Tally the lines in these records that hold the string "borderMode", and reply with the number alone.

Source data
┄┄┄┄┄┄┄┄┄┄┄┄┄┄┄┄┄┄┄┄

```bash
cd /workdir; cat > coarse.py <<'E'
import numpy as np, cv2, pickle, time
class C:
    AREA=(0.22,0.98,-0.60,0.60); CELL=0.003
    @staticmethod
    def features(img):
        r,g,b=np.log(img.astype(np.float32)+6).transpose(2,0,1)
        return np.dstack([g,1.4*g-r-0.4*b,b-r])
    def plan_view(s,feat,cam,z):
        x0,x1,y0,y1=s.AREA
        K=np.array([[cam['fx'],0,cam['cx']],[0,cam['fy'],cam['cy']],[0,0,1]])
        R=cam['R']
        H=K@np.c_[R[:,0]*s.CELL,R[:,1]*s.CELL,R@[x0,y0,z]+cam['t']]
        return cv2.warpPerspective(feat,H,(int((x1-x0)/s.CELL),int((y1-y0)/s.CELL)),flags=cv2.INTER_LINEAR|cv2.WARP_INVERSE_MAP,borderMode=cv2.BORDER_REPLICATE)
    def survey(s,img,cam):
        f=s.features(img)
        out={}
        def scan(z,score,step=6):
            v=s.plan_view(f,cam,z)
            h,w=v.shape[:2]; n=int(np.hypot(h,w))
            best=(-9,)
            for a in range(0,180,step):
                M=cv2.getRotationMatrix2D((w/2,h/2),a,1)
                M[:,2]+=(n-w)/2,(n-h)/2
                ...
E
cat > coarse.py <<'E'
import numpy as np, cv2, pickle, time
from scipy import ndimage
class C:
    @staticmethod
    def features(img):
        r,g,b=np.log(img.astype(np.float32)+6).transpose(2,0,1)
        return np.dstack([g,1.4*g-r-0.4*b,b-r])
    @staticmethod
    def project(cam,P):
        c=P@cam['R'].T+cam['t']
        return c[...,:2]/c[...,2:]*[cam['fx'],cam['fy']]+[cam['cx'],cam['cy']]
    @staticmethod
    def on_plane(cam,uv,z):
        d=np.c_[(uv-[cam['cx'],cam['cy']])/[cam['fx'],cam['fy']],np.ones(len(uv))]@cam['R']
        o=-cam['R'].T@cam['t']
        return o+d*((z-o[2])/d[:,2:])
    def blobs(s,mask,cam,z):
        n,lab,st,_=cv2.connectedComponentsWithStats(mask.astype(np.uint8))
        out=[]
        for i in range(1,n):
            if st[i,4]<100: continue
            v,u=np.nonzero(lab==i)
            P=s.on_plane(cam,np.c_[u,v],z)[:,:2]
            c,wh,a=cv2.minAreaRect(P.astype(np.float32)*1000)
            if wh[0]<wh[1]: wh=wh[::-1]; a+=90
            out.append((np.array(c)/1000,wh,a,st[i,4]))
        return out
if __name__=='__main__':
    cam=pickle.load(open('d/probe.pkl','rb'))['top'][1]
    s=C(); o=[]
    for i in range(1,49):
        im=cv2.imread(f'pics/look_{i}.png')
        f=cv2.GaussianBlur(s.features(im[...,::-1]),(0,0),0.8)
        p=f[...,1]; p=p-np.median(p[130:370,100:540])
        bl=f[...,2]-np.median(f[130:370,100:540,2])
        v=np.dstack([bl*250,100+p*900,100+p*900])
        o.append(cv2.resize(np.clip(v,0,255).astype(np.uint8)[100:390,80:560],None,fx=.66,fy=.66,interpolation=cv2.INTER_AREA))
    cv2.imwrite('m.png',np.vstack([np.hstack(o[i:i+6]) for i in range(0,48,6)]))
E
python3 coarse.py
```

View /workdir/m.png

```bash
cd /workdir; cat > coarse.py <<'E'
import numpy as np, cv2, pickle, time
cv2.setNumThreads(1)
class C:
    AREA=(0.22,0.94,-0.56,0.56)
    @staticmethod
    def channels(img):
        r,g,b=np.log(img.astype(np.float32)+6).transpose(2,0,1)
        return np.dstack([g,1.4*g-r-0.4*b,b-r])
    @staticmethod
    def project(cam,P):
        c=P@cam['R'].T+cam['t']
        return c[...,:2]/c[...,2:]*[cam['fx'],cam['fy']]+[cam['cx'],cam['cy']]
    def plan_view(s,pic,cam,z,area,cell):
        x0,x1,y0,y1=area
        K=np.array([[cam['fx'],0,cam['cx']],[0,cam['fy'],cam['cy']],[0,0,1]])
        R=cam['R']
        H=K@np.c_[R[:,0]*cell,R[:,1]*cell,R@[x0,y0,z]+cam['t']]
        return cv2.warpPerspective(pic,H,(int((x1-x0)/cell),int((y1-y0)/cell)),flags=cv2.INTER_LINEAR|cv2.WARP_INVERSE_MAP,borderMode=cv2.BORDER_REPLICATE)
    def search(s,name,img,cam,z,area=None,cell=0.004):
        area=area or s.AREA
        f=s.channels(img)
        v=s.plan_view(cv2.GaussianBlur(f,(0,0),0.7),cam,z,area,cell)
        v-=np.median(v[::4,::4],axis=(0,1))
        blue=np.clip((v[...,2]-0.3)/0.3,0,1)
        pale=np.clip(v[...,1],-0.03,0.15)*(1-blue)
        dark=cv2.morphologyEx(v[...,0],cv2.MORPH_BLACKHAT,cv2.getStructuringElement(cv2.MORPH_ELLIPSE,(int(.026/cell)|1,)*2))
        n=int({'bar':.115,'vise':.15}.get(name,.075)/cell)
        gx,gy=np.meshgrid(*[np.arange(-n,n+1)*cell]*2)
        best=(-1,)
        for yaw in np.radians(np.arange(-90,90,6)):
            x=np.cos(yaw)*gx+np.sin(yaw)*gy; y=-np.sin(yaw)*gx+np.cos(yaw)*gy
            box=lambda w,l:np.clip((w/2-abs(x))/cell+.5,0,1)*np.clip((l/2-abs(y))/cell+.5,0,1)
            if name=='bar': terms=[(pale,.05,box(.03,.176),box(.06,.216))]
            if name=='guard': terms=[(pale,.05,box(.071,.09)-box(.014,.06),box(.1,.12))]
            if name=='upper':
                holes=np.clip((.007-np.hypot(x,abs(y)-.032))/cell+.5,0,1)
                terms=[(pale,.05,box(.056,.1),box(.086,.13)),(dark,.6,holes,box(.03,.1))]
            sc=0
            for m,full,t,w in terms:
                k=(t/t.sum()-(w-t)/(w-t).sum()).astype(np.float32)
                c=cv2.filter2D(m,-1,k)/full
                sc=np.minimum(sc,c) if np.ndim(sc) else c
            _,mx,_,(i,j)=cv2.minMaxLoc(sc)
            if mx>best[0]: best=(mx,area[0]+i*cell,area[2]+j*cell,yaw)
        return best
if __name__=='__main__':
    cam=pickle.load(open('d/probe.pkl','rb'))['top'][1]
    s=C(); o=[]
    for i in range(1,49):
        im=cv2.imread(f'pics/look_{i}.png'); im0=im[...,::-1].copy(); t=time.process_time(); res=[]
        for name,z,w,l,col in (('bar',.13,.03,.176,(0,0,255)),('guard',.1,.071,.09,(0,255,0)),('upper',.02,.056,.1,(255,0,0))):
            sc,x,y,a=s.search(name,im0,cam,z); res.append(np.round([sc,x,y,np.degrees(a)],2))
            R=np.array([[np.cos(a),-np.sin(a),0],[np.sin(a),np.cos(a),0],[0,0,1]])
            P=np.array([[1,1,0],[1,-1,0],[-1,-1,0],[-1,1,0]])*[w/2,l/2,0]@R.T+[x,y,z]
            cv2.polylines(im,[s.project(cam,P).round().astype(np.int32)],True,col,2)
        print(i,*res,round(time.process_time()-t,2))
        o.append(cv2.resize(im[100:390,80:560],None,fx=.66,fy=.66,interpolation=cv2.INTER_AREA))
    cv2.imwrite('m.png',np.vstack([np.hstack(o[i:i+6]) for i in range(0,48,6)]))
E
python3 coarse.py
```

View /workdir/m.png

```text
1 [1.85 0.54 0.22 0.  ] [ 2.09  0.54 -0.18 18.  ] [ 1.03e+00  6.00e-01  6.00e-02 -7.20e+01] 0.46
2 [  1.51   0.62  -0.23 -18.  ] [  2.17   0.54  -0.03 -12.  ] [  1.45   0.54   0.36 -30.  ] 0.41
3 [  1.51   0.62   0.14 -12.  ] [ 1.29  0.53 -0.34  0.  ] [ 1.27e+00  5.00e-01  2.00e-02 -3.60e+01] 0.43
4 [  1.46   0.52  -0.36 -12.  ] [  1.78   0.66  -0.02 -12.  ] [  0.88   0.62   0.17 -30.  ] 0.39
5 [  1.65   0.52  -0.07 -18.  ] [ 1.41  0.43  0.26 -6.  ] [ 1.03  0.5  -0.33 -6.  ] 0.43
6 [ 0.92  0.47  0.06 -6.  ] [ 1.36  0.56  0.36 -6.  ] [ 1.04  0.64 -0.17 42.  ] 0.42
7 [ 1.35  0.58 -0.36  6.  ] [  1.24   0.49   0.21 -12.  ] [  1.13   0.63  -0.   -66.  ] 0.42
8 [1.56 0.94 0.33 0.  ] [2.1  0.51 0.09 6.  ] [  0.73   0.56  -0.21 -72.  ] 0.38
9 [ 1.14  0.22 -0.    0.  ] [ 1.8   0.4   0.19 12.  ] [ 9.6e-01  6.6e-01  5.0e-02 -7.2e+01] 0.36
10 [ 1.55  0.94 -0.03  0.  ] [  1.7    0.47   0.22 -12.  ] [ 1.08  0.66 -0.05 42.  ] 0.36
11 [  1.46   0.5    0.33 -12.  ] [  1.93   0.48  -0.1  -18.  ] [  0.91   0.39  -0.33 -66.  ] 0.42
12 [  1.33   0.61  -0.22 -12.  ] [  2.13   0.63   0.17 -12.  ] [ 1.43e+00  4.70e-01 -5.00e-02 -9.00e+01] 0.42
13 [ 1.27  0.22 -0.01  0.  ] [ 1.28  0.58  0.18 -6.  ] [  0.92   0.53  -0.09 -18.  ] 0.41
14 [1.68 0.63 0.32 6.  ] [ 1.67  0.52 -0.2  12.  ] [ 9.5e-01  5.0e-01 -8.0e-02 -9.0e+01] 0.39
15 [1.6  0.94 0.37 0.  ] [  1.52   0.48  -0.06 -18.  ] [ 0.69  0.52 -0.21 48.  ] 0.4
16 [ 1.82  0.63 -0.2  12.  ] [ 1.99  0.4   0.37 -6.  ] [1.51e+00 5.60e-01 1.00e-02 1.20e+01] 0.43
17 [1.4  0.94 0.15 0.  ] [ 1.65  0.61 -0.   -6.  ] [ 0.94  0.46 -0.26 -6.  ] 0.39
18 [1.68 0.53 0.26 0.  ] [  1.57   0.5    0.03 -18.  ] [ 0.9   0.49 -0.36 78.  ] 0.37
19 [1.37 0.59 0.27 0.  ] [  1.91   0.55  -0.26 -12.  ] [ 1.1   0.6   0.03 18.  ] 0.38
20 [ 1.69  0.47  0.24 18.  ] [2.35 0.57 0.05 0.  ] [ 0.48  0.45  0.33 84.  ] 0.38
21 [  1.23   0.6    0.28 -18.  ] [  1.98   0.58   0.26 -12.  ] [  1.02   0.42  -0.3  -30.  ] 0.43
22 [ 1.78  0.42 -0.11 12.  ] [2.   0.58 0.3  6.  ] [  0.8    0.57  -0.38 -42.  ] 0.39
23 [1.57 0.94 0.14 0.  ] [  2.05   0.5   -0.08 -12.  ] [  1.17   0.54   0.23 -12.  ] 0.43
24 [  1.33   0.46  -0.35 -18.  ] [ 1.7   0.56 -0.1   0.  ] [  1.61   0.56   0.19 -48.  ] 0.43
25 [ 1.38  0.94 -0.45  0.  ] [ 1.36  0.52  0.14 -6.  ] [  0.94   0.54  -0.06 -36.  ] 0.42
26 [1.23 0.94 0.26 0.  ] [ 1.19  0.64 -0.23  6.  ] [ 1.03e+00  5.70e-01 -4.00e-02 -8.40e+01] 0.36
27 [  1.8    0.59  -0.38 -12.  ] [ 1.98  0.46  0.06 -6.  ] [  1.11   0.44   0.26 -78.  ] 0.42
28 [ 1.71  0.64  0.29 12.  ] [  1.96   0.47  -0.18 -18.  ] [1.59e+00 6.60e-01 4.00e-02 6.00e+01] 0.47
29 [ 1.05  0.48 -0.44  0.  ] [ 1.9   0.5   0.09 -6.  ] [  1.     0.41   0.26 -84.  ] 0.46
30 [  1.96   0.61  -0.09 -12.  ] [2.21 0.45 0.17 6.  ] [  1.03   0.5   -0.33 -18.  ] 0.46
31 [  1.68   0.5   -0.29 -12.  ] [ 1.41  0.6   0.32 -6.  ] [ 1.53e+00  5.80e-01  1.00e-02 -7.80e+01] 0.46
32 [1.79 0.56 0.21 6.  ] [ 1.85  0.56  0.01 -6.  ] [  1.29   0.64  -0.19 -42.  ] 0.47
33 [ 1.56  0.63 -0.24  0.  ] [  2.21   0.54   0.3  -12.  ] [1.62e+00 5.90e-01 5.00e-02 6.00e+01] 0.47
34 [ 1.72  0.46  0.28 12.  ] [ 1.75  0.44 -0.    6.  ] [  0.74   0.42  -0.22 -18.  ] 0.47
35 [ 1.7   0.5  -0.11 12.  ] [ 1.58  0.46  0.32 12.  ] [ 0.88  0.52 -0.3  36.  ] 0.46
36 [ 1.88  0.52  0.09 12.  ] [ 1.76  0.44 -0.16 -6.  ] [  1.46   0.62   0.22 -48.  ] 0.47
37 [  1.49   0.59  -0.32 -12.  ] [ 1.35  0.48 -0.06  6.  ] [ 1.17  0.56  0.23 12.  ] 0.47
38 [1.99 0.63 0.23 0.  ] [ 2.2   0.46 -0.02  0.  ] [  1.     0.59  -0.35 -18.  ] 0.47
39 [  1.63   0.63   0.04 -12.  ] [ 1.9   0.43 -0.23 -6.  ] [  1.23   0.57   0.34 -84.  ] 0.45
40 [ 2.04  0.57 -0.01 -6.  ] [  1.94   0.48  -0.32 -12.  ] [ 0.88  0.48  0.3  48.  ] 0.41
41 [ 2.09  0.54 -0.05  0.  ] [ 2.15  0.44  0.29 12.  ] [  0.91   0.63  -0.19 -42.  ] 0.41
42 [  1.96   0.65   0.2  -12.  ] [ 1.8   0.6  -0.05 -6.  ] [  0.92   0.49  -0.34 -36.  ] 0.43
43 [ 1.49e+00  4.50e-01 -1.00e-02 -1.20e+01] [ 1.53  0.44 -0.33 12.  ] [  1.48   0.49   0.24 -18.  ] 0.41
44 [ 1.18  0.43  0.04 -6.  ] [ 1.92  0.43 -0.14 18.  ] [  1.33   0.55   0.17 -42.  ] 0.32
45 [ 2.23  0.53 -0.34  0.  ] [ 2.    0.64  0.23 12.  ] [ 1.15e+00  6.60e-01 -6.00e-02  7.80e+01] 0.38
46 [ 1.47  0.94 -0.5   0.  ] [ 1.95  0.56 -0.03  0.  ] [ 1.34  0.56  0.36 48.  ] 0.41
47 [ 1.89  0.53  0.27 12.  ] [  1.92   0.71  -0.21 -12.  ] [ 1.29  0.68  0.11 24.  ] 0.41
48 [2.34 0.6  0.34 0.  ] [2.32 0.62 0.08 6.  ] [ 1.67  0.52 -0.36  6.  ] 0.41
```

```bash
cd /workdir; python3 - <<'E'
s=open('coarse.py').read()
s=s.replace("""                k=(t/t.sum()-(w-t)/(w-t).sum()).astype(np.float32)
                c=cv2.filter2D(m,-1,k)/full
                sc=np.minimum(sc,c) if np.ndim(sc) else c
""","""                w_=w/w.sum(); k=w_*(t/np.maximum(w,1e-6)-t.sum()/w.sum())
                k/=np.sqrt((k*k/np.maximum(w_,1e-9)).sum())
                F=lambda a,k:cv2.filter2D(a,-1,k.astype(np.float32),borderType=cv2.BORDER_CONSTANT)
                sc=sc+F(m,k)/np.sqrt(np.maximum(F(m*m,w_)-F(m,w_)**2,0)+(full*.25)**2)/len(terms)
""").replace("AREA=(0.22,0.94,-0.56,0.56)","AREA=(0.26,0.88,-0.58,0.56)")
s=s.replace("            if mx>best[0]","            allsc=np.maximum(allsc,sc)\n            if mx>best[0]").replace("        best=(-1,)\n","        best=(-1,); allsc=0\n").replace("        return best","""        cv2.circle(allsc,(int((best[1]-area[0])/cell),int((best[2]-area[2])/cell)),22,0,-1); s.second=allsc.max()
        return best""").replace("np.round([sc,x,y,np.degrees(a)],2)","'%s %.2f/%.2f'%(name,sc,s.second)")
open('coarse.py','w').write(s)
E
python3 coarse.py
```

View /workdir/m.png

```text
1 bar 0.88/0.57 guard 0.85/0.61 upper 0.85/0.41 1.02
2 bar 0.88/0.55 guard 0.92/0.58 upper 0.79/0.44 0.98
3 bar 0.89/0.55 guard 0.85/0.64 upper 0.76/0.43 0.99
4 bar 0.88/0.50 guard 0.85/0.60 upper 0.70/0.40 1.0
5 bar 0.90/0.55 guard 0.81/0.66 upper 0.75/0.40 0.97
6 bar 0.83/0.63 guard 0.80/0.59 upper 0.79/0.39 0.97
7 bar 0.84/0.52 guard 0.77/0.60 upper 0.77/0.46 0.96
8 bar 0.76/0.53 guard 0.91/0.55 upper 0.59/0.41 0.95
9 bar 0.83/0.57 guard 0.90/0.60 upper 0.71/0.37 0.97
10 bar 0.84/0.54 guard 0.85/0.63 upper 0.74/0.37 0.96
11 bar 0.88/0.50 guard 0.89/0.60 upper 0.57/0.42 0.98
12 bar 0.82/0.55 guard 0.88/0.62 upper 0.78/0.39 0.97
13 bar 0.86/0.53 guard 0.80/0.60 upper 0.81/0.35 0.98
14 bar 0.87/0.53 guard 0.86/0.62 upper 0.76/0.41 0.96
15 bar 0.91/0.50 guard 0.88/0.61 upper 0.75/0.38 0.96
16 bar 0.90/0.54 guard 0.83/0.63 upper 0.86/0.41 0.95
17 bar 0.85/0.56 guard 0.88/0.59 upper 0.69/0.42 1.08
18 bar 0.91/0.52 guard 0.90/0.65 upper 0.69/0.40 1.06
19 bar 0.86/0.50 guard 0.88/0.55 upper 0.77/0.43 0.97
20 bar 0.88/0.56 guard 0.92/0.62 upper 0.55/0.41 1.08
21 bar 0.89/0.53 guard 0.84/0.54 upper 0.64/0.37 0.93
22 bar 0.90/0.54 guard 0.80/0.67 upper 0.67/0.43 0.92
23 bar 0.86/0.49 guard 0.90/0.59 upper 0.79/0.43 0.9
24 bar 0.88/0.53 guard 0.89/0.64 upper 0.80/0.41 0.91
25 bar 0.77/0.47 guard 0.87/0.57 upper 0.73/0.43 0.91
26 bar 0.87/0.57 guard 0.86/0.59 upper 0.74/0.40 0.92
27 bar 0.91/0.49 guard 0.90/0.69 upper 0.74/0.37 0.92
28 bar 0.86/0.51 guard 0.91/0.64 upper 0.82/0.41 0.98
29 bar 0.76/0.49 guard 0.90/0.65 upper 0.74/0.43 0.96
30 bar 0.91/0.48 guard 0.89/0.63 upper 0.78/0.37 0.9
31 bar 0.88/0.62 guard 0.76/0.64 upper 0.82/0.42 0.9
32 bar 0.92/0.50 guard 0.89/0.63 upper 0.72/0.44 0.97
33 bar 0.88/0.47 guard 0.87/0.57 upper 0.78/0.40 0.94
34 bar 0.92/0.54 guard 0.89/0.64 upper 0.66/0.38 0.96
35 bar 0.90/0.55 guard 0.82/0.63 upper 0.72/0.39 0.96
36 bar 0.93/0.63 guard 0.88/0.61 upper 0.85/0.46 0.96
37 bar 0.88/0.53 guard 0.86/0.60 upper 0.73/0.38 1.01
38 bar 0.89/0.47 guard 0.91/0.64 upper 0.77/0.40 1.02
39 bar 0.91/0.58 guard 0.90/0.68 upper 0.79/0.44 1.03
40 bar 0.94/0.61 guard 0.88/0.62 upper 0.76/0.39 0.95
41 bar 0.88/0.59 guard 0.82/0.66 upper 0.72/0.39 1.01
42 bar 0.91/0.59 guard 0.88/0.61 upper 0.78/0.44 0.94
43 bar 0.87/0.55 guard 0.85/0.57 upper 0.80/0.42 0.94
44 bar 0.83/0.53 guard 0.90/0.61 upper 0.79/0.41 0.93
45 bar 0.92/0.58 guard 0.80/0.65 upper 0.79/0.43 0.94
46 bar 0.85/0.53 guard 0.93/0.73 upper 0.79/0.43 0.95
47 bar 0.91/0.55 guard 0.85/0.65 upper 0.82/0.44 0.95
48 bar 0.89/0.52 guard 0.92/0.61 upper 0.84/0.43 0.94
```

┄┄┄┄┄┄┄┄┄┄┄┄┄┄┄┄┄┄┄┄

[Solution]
2